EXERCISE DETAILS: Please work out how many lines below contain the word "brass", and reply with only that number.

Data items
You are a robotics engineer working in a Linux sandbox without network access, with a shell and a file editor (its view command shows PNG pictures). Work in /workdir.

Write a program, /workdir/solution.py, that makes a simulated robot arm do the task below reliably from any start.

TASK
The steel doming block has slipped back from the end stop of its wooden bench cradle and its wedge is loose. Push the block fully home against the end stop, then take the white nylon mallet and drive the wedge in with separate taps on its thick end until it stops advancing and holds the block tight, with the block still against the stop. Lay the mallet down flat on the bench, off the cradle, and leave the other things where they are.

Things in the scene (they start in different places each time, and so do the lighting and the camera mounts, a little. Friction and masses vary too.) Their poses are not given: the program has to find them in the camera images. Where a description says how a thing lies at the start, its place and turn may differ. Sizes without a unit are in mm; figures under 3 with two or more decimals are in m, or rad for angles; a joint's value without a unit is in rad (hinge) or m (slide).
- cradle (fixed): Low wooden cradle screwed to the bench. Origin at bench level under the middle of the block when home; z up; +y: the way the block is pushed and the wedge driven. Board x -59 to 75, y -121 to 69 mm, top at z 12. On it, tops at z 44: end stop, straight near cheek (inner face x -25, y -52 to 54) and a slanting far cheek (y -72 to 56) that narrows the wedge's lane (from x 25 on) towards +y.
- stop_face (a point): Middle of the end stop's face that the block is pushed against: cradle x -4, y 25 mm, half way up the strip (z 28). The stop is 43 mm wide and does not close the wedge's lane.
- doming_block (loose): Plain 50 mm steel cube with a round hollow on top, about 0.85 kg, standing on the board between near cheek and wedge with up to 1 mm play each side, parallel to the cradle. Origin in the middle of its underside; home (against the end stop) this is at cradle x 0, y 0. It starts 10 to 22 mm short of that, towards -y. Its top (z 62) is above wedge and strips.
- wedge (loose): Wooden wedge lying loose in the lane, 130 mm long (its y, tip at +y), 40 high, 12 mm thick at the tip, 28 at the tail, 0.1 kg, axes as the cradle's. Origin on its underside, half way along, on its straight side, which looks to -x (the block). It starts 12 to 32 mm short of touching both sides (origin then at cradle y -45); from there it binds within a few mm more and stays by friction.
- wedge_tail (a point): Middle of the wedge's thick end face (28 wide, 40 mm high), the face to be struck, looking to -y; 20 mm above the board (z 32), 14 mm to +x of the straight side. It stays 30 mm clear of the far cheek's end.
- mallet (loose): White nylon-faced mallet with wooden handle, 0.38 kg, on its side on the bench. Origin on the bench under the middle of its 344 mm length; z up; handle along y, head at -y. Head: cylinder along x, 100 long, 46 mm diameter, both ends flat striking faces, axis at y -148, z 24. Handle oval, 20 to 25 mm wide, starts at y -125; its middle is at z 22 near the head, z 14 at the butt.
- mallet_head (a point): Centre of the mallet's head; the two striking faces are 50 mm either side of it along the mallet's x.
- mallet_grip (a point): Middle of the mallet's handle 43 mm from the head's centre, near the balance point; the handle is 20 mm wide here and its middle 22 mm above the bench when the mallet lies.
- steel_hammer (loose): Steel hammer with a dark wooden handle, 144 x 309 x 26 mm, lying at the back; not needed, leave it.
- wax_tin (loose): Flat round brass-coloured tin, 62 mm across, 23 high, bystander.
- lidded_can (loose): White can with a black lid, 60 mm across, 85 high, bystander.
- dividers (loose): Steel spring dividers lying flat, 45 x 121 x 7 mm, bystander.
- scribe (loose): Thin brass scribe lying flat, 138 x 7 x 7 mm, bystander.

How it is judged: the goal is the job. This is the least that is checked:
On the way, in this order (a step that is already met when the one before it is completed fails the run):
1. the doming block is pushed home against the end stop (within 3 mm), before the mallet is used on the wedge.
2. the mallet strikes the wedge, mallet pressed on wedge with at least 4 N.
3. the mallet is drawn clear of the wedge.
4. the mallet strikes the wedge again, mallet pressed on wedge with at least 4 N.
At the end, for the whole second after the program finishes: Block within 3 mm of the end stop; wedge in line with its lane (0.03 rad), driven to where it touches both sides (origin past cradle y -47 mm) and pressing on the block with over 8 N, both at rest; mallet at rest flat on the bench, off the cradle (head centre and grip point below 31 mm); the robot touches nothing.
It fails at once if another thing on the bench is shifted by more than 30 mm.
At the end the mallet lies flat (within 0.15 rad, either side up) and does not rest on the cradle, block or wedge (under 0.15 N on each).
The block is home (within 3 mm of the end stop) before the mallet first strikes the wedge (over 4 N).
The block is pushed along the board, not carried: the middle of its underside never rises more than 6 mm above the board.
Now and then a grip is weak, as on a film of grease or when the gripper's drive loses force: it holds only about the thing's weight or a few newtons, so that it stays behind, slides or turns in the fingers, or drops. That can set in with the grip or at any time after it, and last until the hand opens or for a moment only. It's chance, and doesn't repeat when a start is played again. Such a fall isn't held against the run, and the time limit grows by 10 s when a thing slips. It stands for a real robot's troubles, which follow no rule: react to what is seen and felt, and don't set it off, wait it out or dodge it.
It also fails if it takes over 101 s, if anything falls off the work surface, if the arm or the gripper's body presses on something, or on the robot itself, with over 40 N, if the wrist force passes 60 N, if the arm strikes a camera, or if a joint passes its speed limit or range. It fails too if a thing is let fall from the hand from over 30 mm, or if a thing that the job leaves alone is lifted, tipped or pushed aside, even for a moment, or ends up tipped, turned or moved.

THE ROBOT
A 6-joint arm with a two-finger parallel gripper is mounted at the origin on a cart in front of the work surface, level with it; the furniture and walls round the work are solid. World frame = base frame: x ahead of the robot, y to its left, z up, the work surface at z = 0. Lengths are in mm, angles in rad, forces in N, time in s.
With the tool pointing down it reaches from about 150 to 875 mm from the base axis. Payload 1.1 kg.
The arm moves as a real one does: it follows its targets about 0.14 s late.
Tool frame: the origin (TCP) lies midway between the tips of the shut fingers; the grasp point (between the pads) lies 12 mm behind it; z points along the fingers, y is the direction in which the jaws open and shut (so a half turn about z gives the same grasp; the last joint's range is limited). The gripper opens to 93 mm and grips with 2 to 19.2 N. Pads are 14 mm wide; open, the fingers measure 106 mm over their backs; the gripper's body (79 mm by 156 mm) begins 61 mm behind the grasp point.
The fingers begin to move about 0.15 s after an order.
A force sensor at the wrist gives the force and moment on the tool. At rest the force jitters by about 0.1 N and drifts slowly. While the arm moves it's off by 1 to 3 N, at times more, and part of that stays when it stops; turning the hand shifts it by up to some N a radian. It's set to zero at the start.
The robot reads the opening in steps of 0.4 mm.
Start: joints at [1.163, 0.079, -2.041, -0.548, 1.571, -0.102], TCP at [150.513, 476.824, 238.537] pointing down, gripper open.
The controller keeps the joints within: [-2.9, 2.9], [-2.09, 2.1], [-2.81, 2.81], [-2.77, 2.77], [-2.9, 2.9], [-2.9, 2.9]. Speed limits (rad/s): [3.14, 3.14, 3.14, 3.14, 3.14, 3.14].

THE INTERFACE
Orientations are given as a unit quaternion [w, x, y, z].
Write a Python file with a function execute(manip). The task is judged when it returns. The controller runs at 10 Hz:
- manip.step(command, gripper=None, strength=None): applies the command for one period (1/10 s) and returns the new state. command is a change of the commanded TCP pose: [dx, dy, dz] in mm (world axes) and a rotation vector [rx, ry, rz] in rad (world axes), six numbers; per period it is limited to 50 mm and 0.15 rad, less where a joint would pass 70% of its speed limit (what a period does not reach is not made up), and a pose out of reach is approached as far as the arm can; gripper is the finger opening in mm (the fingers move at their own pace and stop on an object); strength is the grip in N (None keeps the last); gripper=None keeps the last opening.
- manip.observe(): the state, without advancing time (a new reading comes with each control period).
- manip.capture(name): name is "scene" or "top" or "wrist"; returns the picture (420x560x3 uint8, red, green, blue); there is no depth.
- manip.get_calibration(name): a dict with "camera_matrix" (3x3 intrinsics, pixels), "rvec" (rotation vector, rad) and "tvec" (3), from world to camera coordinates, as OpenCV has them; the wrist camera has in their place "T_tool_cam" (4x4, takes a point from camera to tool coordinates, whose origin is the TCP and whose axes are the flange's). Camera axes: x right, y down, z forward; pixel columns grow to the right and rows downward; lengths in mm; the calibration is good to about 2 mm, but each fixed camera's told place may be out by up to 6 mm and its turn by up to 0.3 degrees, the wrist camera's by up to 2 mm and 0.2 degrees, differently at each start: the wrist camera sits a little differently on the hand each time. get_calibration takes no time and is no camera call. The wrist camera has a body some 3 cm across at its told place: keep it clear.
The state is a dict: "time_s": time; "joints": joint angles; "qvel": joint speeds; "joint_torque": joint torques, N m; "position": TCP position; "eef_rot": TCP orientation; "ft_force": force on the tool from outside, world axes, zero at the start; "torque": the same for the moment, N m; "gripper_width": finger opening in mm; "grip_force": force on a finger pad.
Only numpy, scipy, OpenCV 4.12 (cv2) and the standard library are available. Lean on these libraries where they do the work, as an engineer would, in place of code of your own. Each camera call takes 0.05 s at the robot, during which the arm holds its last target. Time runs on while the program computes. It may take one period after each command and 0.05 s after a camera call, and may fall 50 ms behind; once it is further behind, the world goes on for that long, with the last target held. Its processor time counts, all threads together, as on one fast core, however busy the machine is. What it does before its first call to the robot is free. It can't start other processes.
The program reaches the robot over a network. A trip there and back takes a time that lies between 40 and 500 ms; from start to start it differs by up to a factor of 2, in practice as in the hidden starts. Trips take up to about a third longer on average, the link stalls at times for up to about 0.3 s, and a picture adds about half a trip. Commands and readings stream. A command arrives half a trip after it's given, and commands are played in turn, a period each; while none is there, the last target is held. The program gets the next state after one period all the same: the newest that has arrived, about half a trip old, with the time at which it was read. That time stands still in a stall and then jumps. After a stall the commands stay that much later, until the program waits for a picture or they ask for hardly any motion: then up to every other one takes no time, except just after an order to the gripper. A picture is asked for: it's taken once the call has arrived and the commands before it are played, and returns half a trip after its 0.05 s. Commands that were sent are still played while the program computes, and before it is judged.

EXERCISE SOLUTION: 2